The black sky okay, too,
safe and close, oddly warm even when
the window is flat ice under my palms.
Hail jumps sweet,
sugar candy or popcorn,
the shy rain that changed its mind into shapes
big enough to share, then
brags its brightness, dents the air.
When it’s over
the tulip magnolia tree stands like a crossing guard,
a fair shepherdess,
blossoms pink and bruised white,
scattered along the sidewalk in two directions.

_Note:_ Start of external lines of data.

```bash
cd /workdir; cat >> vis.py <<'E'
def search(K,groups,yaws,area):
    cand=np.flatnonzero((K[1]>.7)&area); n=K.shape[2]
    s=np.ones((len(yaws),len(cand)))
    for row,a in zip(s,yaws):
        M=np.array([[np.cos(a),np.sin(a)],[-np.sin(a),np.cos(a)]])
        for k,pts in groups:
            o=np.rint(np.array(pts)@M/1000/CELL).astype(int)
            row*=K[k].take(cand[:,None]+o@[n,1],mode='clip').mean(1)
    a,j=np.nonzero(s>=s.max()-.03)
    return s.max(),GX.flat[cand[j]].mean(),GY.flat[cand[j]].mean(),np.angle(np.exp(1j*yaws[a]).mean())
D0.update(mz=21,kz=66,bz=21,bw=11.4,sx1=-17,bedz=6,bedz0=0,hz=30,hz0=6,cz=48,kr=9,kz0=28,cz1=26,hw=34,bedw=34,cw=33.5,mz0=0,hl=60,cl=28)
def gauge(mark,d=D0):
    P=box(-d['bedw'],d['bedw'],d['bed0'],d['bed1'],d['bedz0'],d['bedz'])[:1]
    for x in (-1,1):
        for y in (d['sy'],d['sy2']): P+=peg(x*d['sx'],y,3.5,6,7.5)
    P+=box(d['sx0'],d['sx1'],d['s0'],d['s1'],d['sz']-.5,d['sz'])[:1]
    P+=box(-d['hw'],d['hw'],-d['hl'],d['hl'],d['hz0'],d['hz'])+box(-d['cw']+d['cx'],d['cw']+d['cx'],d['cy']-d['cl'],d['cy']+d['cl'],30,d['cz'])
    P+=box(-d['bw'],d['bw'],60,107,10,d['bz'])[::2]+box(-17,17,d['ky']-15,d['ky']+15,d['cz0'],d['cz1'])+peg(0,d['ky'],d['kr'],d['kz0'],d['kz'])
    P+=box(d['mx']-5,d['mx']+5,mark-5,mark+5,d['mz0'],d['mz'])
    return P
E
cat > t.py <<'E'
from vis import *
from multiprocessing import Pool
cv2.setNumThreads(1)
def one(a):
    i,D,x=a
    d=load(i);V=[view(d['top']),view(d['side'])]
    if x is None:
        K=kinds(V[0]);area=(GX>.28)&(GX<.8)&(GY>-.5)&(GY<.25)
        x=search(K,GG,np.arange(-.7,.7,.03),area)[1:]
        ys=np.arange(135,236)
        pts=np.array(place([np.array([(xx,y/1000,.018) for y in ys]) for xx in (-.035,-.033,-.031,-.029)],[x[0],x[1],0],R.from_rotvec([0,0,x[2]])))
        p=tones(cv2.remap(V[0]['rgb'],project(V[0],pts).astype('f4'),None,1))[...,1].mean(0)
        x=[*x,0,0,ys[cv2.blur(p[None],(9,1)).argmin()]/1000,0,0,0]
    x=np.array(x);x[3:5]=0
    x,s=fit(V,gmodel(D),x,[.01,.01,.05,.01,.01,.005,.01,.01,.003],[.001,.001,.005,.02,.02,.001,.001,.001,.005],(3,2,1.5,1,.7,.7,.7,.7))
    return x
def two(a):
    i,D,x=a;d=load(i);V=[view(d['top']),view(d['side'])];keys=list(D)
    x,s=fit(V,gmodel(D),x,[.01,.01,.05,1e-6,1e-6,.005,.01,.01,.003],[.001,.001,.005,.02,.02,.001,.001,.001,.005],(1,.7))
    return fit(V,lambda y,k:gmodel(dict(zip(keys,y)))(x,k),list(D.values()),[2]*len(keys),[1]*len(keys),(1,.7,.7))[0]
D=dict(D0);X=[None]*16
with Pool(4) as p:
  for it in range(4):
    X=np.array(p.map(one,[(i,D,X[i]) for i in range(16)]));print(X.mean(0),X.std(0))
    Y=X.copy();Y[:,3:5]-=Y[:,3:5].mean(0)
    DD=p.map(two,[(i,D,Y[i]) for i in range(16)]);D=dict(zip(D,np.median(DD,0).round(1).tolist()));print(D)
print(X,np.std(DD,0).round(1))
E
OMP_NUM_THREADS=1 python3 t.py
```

But many are still on the tree
jealous of their spring
like new breasts, eager
to fall into whatever the weather builds for their falling
and somehow reluctant
enjoying the shape of the their beauty.
Lisa, see how the tree is as big as a pick-up truck,
powerful, hauling the glistening oxygen,
damp, competent, moving
in the steaming evening,
flowers cupped with rain in the branches
and some in the street.
Everything lies down under the deluge.
The flowers don’t care
where they will fill up with nightfall,
or who sees them,
losing their minds.
Swimming on a Summer Evening
Forgiveness
After you left
I swam on my back
watching the spider web clouds
break up in the deepening sky,
or maybe coalescing,
crystal seeding itself in ice,
or child’s hair in wind.
For a while I could taste the cut grass
from the playing field,
then the rubber chair of the lifeguard,
and the wet soap smell
of the other woman in my lane.
With each breath an open mouth
of surprises, of someone else,
I watched the sky and the evening,
now unpatterned lace,
brittle, fair and random, cloth of heaven,
and the colored flags
as they moved into sight
always five strokes away from the wall.
I found the moon, too,
less than half crescent,
in the western nightfall,
right where we agreed
it would be.
Tuesday, June 3, 2008
Poetry as punishment?
Monday, June 2, 2008
More IRB poetry
IRB all day --
at night CFR and more
words than butterflies
Saturday, May 31, 2008
Teaching Adult ESL with Poetry
Friday, May 23, 2008
AAHRPP poems
Our AAHRPP deadline is June.
We will finish our submission soon.
If they like what we do
They'll accredit -- woo hoo!
Our praises to all they will croon.
(For those of you who would like to follow suit, it's pronounced "a-harp")
Friday, May 9, 2008
A New Blog
First Blog: First Poem
If there's someone to turn to
I'm full
If there isn't
Then I'm empty.
Published when I was 9, in the fifth grade, in the Palo Alto Times. Thanks Miss Cava, wherever you are. You were a great teacher. I thank you for this gift of poetry in my life.